Perekonomian dan Kehadiran Utang Luar Negeri

Dalam mempersoalkan utang luar negeri, tentunya kita tidak hanya membahas sisi negatif dari utang luar negeri namun juga sisi positif dari utang luar negeri. Sering kali ketika membahas isu seperti ini kita melupakan kenyataan bahwa beberapa aspek dari utang dapat membantu perekonomian. Namun tidak dapat dipungkiri juga bahwa utang luar negeri dapat berdampak buruk terhadap perekonomian bila tidak sesuai proporsi. Ibarat dokter yang mengobati pasien, pemerintah bila menggunakan utang dengan takaran yang sesuai dapat memberikan kemanfaatan yang bisa membuat perekonomian bugar. Sebaliknya bila takarannya berlebih alhasil perekonomian dapat “overdosis” terhadap utang tersebut.

Sebagai negara berkembang tidak dipungkiri bahwa rendahnya kemampuan penyerapan pajak sebagai akibat kemampuan pertumbuhan GDP yang belum signifikan. Ditambah lagi dengan kesadaran akan pajak yang masih rendah juga kondisi struktur social ekonomi yang cenderung belum memumpuni tentunya berpengaruh atas penerimaan pajak kepada Negara (tax rate). Penerimaan dalam negeri yang rendah tersebut akan membuat dana untuk membiayai proyek dan program pemerintah tersendat sehingga utang baik itu luar negeri maupun dalam negeri diperlukan.

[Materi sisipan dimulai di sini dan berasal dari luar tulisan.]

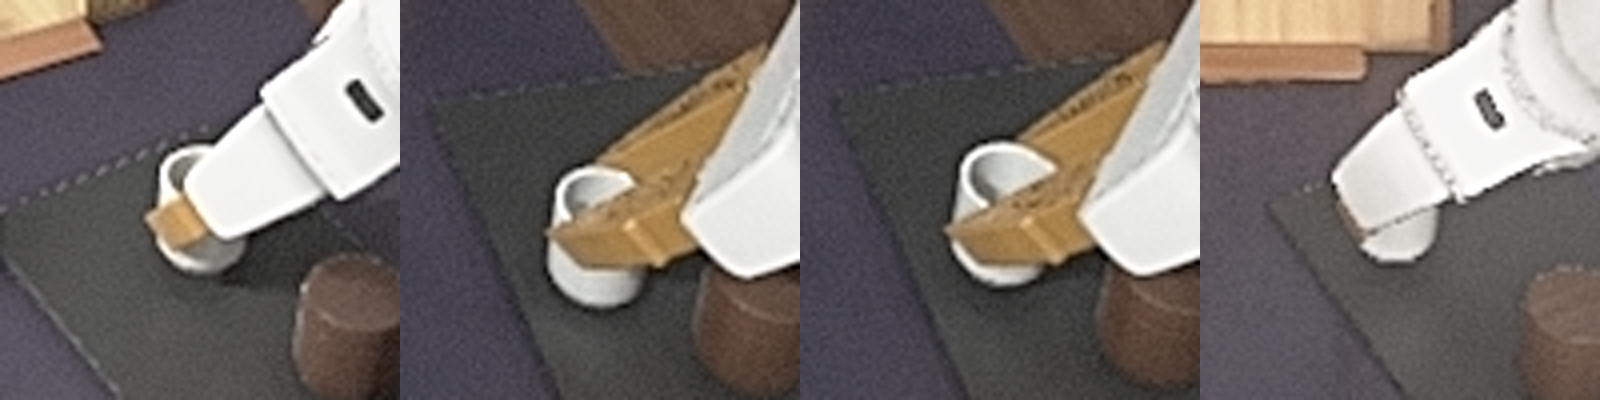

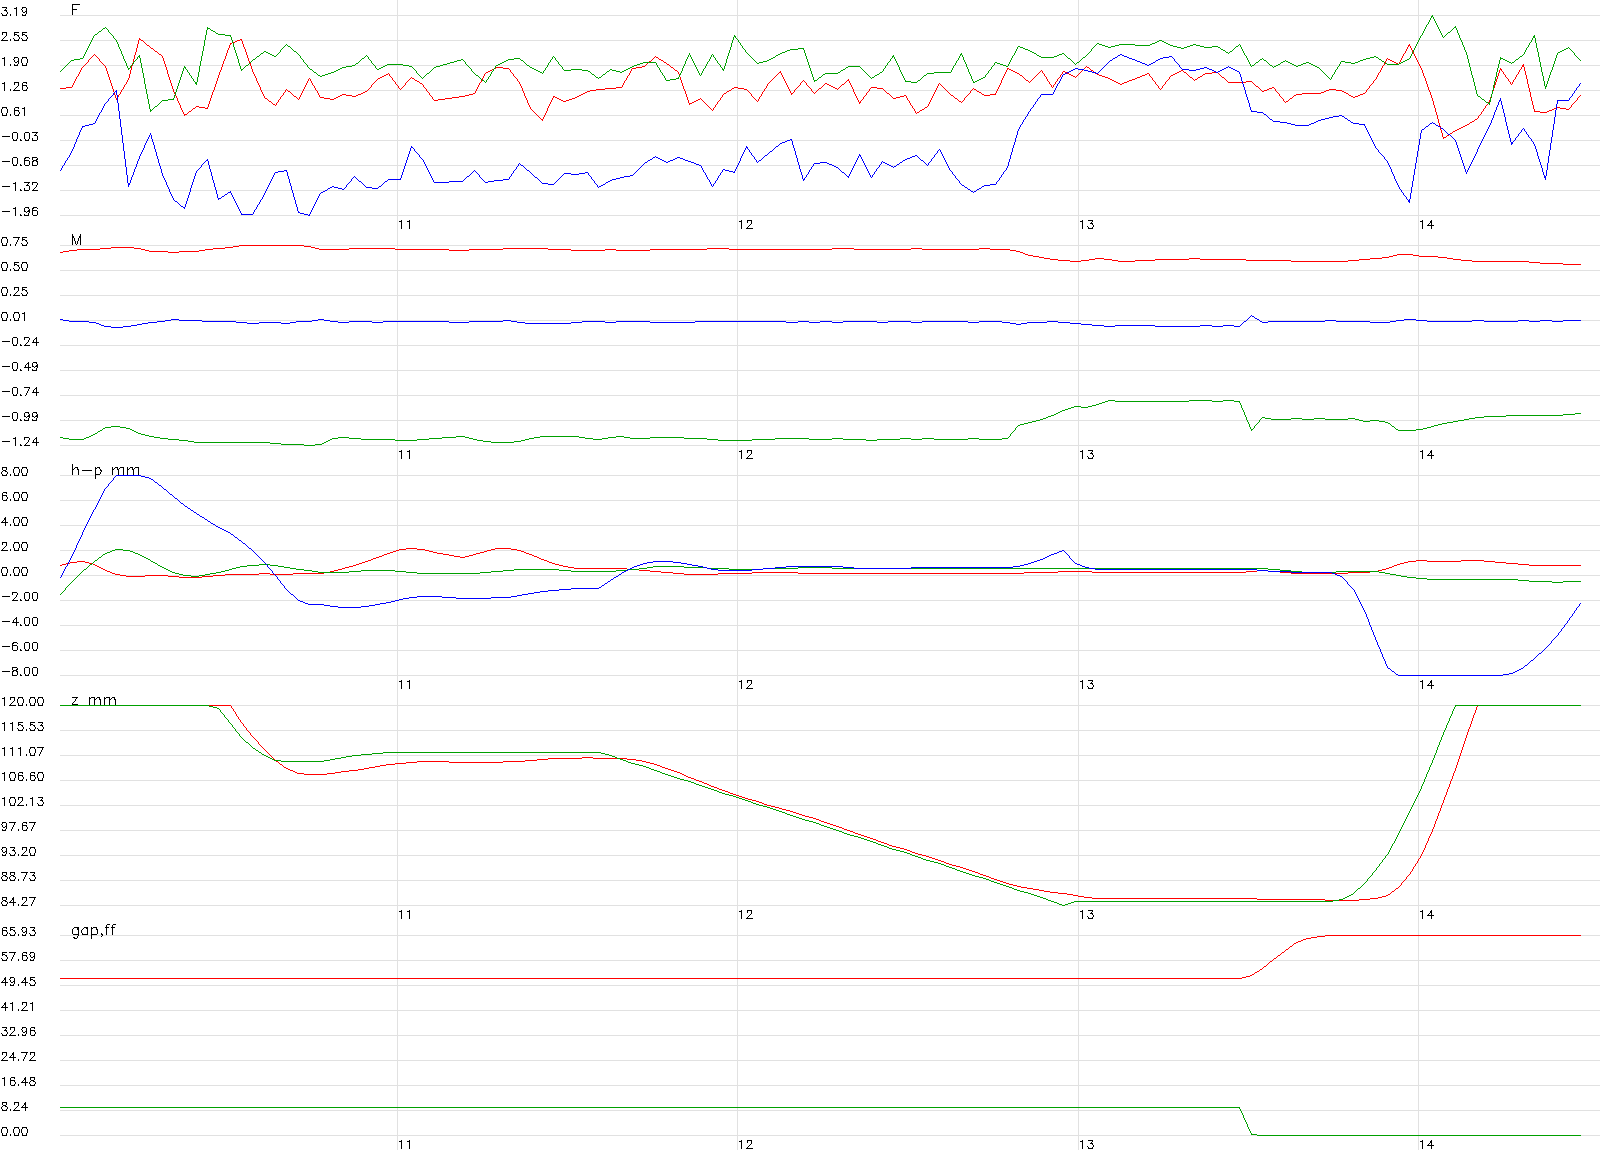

Begitupun ketika perekonomian menghadapi krisis. Dalam menghadapi beberapa krisis penggunaan utang, utamanya utang luar negeri seringkali menjadi alternative dalam upaya membantu perekonomian dalam keluar dari krisis tersebut. Tetapi pada beberapa kasus seperti halnya yang disampaikan pada beberapa kasus di Indonesia membawa dampak buruk pada perekonomian. Beberapa dampak tersebut diantaranya:

Pertama, adanya resiko debt trap kepada perekonomian. Debt trap merupakan bentuk tindakan politik ekonomi, dimana suatu negara yang memiliki dana berlebih akan menempatkan bantuan pinjaman kepada negara yang kekurangan dana dalam membantu suatu proyek atau program tertentu. Namun, bantuan tersebut mencakup dana pinjaman yang proporsinya amat besar pada biaya proyek dengan tenor yang berlangsung lama sehingga membuat negara peminjam tidak mampu untuk membayar angsuran dan bunganya, akibatnya mengharuskan proyek atau program tersebut malah jatuh ke tangan negara pemberi pinjaman.

Hal ini seperti yang terjadi pada proyek pembangunan Pelabuhan Magampura Mahinda Rajapaksa di Srilangka. Proyek tersebut merupakan kerjasama dengan Bank Exim China. Bank Exim mendanai 85% dari pembangunan pelabuhan tersebut, dengan nilai US$ 361 juta dan bunga tahunan 6,3%. Namun, karena Srilangka tidak mampu membayar pinjaman atas proyek tersebut membuat kepemilikannya jatuh ke China Merchants Port Holding Company pada 2017(‘Debt Trap’’ Diplomacy Is a Card China Seldom Plays in Belt and Road Initiative | The Japan Times).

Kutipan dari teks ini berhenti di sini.